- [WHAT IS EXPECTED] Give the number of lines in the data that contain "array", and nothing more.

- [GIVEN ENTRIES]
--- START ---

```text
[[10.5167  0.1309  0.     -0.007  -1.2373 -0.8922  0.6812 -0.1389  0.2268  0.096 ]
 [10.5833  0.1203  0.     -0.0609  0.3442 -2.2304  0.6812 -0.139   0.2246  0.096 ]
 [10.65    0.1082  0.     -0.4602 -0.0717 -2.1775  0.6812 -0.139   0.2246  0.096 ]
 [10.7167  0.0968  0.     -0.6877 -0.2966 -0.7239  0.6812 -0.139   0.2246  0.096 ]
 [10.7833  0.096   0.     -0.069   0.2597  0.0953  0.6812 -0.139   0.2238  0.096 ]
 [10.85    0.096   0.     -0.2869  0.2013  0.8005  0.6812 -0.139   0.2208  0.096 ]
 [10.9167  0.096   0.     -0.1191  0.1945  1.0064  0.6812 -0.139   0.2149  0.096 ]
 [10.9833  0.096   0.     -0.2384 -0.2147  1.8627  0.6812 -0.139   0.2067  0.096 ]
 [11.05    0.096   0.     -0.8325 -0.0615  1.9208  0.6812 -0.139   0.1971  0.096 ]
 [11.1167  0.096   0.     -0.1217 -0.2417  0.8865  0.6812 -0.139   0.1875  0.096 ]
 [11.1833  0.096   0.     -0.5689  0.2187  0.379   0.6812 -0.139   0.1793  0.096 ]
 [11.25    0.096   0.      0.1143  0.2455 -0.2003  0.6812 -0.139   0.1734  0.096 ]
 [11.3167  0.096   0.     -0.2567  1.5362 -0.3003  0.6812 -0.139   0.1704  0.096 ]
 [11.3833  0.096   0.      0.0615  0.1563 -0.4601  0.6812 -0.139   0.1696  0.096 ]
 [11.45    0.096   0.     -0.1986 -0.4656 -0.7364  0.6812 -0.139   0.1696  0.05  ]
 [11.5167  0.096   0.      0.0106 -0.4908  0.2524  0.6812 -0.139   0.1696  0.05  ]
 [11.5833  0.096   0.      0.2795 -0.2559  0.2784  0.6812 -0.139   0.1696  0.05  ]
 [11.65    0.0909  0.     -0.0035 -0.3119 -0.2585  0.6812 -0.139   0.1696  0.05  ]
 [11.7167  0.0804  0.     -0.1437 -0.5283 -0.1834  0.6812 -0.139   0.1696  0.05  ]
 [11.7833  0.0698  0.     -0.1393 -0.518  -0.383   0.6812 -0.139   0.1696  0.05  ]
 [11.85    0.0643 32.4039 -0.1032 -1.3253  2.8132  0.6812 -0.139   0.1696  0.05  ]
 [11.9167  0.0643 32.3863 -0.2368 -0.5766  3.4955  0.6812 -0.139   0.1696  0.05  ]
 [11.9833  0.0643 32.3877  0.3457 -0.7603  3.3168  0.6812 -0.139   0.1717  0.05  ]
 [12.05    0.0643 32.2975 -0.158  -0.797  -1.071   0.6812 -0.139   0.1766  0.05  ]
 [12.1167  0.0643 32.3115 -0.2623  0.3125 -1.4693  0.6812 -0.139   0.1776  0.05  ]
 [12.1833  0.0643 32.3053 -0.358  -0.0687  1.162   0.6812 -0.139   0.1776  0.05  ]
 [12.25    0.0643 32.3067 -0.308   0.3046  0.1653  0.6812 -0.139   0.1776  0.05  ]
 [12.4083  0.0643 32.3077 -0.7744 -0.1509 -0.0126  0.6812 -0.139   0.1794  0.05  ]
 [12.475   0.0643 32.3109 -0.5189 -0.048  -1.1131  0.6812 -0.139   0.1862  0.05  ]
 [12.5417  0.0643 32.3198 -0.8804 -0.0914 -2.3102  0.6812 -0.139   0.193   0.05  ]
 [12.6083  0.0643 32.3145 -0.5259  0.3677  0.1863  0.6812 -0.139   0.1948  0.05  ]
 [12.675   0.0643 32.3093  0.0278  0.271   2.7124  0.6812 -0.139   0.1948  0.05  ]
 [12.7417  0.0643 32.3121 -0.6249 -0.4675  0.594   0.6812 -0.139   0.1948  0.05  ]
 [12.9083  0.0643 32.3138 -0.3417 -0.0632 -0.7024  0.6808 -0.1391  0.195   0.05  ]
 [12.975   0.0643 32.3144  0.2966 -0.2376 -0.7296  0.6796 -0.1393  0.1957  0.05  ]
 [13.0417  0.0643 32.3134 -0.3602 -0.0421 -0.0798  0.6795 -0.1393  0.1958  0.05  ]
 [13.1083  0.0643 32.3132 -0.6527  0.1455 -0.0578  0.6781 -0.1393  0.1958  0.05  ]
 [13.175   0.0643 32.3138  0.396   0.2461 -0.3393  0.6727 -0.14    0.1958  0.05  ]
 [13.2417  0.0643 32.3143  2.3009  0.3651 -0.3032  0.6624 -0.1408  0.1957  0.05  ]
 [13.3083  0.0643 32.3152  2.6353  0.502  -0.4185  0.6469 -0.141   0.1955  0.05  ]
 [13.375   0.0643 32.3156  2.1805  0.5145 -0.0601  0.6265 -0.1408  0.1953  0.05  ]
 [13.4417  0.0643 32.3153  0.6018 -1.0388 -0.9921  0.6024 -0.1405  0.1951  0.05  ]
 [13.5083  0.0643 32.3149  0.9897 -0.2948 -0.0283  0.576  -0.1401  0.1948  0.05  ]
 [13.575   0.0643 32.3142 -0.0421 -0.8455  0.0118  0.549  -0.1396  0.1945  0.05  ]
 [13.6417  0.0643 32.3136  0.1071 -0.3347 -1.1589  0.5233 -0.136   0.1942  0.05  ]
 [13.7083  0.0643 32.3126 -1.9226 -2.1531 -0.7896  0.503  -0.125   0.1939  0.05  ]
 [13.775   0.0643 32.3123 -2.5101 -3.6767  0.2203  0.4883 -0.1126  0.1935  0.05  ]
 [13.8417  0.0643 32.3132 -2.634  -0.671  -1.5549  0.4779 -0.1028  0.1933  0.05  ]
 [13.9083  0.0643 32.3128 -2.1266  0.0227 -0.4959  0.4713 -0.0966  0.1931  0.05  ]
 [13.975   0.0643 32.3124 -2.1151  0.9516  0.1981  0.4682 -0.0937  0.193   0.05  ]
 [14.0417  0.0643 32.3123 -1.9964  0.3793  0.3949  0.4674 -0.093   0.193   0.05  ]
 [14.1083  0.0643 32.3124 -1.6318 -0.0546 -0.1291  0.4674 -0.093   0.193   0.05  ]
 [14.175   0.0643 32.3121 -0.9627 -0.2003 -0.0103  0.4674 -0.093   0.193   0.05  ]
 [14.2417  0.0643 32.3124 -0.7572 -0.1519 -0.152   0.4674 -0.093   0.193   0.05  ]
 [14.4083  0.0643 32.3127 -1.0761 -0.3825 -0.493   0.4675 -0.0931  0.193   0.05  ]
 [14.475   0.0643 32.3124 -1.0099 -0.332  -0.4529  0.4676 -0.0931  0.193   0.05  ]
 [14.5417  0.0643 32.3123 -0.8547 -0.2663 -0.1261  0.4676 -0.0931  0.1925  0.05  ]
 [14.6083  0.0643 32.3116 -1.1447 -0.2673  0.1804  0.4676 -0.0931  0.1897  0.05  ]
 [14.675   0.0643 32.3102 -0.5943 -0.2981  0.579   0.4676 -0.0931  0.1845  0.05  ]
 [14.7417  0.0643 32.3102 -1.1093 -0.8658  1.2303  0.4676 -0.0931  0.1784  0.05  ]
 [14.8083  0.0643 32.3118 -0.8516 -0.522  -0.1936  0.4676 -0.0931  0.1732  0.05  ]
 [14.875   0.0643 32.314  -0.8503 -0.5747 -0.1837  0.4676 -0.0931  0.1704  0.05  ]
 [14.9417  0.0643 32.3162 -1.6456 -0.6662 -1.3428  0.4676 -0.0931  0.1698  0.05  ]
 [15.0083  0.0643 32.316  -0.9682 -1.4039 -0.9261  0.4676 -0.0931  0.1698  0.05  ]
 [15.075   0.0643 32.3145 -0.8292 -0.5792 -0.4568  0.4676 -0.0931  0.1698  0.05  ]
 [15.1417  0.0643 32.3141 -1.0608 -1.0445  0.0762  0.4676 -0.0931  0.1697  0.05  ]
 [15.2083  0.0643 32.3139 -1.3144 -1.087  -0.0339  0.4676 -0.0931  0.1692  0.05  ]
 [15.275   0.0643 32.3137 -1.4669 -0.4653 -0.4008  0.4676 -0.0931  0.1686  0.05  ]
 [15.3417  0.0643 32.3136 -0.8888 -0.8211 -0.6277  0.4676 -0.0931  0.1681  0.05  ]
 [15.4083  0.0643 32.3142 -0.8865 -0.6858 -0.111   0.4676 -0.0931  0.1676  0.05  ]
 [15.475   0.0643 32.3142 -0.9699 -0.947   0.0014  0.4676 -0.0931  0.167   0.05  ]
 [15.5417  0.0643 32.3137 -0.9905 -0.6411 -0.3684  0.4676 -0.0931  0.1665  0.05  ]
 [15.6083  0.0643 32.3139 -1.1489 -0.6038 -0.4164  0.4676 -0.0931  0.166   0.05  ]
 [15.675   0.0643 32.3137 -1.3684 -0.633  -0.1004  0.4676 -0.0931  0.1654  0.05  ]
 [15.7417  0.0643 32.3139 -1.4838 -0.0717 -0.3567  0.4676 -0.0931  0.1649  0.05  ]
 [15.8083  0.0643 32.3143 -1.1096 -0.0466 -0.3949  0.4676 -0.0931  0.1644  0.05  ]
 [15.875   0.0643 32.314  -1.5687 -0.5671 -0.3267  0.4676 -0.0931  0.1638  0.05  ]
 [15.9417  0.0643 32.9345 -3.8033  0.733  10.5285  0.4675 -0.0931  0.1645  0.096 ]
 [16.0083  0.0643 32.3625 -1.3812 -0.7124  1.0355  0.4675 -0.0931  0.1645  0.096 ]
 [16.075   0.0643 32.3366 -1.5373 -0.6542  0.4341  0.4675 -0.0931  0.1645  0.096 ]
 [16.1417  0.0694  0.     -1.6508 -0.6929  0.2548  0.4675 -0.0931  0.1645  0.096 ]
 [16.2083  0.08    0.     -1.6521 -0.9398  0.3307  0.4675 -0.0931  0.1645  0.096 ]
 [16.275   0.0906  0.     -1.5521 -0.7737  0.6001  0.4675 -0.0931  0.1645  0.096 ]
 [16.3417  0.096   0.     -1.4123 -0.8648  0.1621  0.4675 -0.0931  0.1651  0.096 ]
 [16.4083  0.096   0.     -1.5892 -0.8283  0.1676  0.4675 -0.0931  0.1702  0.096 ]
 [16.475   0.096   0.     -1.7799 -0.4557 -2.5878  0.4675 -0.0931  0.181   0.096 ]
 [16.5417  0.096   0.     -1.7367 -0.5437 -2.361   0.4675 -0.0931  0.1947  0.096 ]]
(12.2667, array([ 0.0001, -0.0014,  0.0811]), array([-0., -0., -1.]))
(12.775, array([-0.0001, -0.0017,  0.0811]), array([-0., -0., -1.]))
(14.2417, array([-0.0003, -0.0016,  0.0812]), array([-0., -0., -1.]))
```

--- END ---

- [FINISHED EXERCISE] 3